Meskipun kedua kelompok mengalami penurunan berat badan setelah delapan minggu, kelompok dengan diet minimal olahan kehilangan berat badan hampir dua kali lipat.
Rata-rata, mereka mengalami penurunan berat badan sebesar 2,06%, sementara kelompok ultra-olahan mengalami penurunan sebesar 1,05%.
Perbedaan ini setara dengan sekitar 290 kalori lebih sedikit per hari pada diet MPF, dibandingkan dengan 120 kalori lebih sedikit pada diet UPF.
Penurunan berat badan dari diet MPF sebagian besar berasal dari massa lemak dan air, bukan otot, yang menunjukkan perubahan komposisi tubuh yang lebih sehat.

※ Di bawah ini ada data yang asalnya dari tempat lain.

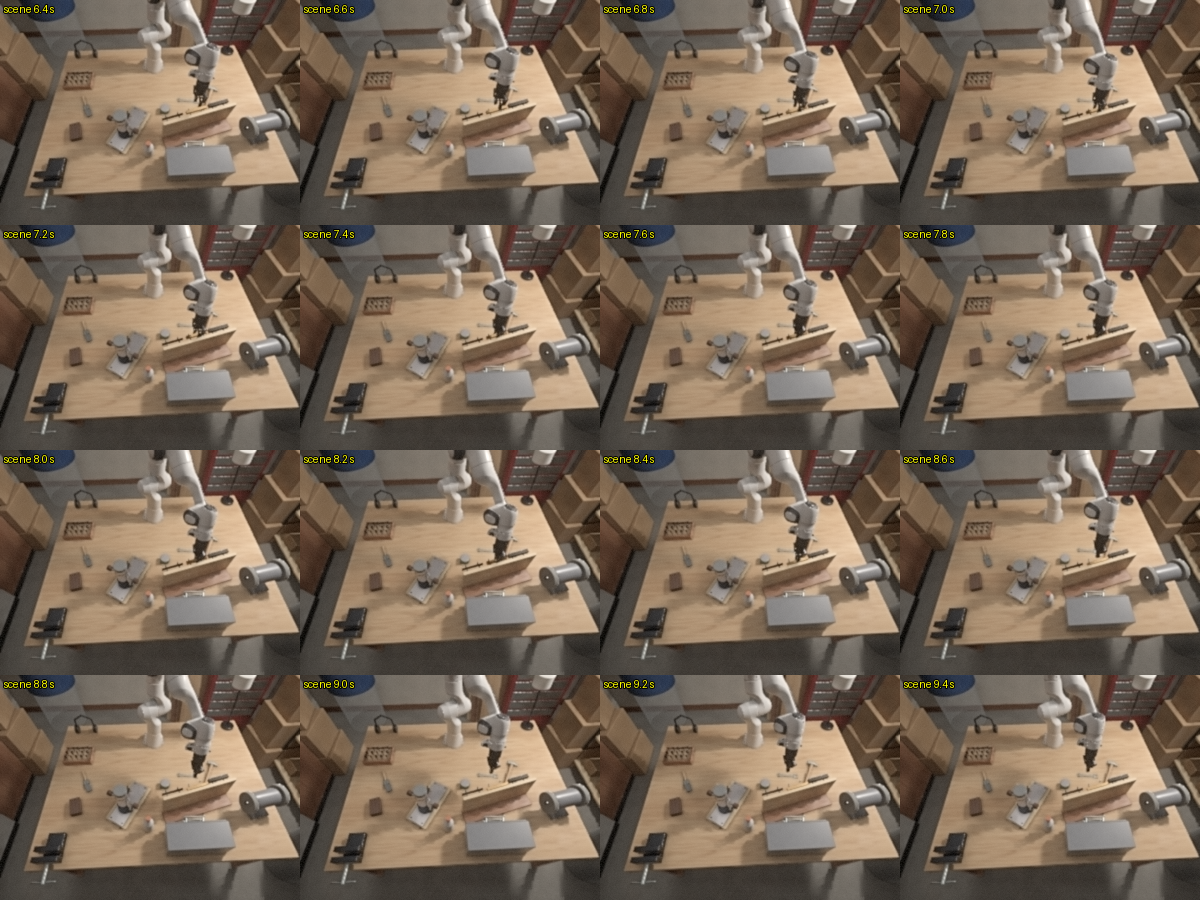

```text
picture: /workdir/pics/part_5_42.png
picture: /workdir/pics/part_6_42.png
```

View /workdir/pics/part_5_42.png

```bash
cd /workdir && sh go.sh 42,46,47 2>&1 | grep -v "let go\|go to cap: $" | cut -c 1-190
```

Temuan ini menunjukkan bahwa mengurangi konsumsi makanan olahan dapat menjadi cara yang lebih efektif untuk mempertahankan berat badan yang sehat dalam jangka panjang.
Dr. Samuel Dicken, penulis pertama studi ini, menjelaskan bahwa meskipun beberapa makanan ultra-olahan mungkin tidak terlihat tidak sehat berdasarkan label nutrisi, cara pembuatannya tetap penting.
Studi ini mengisi celah penting dalam memahami bagaimana pengolahan makanan, bahkan ketika nutrisinya terkontrol, dapat memengaruhi berat badan, tekanan darah, dan keinginan makan.
Para peserta juga menyelesaikan survei tentang keinginan mereka selama studi.
Mereka yang menjalani diet minimal olahan melaporkan kontrol yang jauh lebih baik terhadap keinginan makan.
Mereka secara keseluruhan lebih mampu menahan keinginan, terutama untuk makanan gurih, dan menunjukkan kemampuan yang jauh lebih kuat untuk menghindari makanan yang paling mereka idamkan.
Profesor Chris van Tulleken, penulis lainnya, mengatakan studi ini menunjukkan betapa kuatnya lingkungan pangan dalam membentuk kesehatan.
Ia menekankan perlunya perubahan kebijakan yang membuat makanan sehat lebih mudah diakses, lebih terjangkau, dan lebih menarik.
Alih-alih hanya berfokus pada pilihan pribadi, katanya, upaya harus menargetkan cara perusahaan makanan mempromosikan dan menjual makanan ultra-olahan.
Para peneliti juga mengukur penanda kesehatan lainnya seperti tekanan darah, detak jantung, dan hasil tes darah.
Mereka tidak menemukan perubahan negatif yang signifikan pada kedua diet tersebut, tetapi mereka juga mencatat bahwa studi yang lebih lama diperlukan untuk sepenuhnya memahami dampaknya terhadap kesehatan jangka panjang.
Profesor Rachel Batterham, penulis senior studi tersebut, menunjukkan bahwa kebanyakan orang di Inggris tidak mengikuti semua pedoman makan sehat nasional.
Pola makan dalam uji coba lebih sehat daripada yang biasa dikonsumsi peserta, yang mungkin menjelaskan mengapa bahkan pola makan ultra-olahan dalam studi tersebut tidak menyebabkan bahaya.
Namun, ia mengatakan saran terbaik adalah mengikuti pedoman nutrisi sedekat mungkin, mengonsumsi lebih banyak makanan utuh yang kaya serat, dan membatasi makanan olahan jika memungkinkan.
Studi ini didukung oleh National Institute for Health and Care Research, UCLH Biomedical Research Centre, dan Rosetrees Trust.
Studi ini dipublikasikan di Nature Medicine.